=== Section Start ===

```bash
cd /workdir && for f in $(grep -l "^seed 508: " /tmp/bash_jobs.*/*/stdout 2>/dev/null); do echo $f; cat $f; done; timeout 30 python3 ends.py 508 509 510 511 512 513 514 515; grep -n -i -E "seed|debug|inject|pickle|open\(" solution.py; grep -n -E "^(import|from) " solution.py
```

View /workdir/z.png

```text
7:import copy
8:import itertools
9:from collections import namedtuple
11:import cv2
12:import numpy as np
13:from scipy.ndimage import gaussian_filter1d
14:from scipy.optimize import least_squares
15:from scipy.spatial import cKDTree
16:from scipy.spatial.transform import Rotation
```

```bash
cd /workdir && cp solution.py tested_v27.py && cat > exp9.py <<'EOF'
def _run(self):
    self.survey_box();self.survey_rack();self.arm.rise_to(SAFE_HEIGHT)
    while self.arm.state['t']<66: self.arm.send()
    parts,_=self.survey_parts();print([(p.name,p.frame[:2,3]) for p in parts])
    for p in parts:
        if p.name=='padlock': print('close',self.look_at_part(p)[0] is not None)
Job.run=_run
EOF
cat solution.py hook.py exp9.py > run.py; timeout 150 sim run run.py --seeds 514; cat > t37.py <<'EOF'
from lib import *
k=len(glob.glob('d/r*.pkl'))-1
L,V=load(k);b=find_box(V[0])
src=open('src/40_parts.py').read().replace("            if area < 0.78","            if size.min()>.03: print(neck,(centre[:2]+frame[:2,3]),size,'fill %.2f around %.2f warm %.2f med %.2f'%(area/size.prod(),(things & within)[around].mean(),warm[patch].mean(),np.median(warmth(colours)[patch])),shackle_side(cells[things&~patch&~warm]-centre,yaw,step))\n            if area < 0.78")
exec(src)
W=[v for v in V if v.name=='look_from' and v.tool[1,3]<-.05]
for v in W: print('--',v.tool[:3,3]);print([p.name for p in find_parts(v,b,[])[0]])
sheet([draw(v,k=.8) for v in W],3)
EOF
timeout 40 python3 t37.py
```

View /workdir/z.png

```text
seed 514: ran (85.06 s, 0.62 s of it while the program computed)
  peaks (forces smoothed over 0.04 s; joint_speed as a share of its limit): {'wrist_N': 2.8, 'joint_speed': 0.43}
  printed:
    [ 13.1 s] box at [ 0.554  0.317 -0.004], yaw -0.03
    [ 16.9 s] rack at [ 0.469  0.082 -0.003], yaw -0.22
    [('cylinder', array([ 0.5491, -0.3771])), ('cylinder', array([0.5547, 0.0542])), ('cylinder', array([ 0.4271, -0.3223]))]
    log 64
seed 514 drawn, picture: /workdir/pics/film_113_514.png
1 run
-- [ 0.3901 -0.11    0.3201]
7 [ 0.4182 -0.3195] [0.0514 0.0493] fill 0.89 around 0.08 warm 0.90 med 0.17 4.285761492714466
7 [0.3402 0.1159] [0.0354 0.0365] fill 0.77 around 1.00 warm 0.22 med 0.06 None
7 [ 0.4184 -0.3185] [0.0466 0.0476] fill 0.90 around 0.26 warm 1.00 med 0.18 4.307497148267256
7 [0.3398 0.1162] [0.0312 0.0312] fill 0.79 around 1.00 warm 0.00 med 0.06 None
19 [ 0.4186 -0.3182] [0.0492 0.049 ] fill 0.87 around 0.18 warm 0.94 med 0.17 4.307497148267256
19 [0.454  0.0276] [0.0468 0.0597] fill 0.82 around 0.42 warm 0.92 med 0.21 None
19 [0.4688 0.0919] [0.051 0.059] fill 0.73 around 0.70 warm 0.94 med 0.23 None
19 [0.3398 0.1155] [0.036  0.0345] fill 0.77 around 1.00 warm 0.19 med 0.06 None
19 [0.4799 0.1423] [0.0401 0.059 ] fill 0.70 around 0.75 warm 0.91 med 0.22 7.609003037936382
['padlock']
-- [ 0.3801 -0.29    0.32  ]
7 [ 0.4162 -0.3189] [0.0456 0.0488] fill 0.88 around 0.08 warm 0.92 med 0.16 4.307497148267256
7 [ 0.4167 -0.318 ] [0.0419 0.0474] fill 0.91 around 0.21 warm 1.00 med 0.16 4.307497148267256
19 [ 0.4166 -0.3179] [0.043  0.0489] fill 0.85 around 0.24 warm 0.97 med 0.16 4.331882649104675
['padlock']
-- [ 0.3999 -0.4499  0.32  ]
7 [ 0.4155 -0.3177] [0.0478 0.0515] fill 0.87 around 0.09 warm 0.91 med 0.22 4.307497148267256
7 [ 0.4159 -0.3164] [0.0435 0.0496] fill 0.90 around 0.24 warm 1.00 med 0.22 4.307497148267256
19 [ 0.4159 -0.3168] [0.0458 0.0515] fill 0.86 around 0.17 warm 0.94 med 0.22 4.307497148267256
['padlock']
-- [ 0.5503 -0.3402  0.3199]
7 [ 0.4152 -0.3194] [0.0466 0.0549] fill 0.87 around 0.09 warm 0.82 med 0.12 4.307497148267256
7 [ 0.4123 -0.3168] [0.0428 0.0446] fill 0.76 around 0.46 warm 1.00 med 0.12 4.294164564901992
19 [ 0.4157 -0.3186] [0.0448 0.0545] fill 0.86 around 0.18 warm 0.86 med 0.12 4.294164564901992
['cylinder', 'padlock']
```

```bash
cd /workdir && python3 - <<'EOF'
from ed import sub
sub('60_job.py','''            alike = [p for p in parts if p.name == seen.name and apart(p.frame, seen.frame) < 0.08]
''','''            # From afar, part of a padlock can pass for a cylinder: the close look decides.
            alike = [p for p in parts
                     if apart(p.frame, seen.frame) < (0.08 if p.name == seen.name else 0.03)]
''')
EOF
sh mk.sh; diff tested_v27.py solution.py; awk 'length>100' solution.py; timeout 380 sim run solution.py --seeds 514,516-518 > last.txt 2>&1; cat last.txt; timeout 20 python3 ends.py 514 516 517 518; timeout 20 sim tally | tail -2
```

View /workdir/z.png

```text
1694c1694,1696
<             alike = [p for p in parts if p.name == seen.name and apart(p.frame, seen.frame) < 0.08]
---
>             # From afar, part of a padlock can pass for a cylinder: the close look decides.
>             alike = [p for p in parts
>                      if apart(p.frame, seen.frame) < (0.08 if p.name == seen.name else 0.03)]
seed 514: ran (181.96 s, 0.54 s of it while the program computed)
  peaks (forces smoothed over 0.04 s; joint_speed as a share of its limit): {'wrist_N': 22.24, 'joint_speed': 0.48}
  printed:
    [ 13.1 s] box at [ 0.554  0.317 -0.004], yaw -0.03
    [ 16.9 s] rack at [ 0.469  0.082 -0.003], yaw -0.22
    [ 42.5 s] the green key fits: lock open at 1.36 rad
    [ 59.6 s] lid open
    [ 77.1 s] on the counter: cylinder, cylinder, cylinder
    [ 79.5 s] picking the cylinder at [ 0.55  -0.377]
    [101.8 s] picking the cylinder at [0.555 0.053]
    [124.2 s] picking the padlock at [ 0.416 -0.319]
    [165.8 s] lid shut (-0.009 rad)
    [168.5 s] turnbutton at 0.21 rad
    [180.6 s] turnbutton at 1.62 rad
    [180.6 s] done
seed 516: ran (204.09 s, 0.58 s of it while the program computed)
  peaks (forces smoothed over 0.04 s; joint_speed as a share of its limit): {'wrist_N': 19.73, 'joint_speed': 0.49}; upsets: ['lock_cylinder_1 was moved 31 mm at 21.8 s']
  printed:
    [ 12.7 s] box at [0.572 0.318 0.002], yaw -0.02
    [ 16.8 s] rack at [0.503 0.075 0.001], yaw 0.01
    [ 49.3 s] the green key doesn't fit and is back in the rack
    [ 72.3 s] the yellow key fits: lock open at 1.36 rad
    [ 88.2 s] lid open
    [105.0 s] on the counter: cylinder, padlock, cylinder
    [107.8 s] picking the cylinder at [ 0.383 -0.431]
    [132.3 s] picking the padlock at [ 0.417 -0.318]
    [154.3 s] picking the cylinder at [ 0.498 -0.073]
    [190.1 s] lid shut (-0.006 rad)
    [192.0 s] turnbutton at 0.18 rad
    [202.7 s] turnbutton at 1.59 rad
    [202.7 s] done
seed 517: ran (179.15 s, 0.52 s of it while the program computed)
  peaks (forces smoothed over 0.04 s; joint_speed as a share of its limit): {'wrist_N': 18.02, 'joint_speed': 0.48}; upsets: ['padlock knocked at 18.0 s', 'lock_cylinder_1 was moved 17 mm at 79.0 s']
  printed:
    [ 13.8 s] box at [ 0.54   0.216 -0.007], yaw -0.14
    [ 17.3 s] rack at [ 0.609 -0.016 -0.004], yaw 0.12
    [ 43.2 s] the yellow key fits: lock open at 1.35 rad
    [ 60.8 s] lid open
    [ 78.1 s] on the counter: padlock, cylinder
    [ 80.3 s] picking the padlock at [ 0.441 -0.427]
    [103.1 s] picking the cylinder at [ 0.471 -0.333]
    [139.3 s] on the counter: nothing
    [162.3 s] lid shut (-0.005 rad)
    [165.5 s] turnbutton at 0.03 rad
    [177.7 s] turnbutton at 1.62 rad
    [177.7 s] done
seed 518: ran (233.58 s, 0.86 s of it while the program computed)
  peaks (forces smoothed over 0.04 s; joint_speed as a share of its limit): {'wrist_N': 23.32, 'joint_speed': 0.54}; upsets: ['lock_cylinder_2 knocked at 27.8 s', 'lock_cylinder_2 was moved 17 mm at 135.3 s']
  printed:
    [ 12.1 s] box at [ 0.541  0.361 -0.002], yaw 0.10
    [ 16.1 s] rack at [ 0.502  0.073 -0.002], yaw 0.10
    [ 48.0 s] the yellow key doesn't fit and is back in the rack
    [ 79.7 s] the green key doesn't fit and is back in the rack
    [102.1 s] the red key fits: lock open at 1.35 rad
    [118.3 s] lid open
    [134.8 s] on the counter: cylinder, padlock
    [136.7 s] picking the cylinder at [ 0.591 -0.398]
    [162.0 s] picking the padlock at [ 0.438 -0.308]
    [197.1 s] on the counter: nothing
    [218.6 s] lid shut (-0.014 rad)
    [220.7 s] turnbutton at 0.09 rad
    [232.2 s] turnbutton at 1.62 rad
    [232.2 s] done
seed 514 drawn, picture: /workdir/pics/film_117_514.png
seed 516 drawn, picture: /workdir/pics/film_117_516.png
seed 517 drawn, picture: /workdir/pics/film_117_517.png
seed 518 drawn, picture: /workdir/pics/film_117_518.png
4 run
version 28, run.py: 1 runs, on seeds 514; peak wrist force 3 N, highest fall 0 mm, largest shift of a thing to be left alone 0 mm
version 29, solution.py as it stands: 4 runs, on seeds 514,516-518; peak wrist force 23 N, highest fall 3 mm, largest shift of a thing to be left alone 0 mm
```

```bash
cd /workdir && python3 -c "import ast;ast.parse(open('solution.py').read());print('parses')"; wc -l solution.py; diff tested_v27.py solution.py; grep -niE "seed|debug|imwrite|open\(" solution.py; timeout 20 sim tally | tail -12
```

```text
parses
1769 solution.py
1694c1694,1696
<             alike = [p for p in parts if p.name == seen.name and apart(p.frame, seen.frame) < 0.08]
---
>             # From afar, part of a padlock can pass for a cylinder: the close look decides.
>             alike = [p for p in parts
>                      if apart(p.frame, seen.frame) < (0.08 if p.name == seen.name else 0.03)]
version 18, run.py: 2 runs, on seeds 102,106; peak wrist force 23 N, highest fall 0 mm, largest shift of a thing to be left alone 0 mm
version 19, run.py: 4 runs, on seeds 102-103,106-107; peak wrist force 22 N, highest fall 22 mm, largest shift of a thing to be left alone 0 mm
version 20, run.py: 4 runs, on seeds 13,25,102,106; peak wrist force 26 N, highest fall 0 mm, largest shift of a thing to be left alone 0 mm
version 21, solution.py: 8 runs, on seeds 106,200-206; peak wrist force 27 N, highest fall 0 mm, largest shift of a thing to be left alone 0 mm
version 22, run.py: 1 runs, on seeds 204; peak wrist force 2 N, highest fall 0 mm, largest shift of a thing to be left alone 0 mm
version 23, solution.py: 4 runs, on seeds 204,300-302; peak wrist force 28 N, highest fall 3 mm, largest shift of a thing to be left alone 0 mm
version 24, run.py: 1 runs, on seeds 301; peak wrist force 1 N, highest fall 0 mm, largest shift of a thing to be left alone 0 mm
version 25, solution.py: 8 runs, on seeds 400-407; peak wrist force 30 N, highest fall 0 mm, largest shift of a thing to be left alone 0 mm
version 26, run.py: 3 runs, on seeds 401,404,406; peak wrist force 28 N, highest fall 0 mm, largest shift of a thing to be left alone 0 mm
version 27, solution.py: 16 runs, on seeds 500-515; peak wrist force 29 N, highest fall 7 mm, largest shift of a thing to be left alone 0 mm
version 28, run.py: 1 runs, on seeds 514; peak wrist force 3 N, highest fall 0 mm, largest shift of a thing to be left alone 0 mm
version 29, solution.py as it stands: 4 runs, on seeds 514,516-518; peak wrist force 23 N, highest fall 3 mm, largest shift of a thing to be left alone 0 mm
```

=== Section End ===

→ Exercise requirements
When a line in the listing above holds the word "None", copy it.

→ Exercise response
        if p.name=='padlock': print('close',self.look_at_part(p)[0] is not None)
7 [0.3402 0.1159] [0.0354 0.0365] fill 0.77 around 1.00 warm 0.22 med 0.06 None
7 [0.3398 0.1162] [0.0312 0.0312] fill 0.79 around 1.00 warm 0.00 med 0.06 None
19 [0.454  0.0276] [0.0468 0.0597] fill 0.82 around 0.42 warm 0.92 med 0.21 None
19 [0.4688 0.0919] [0.051 0.059] fill 0.73 around 0.70 warm 0.94 med 0.23 None
19 [0.3398 0.1155] [0.036  0.0345] fill 0.77 around 1.00 warm 0.19 med 0.06 None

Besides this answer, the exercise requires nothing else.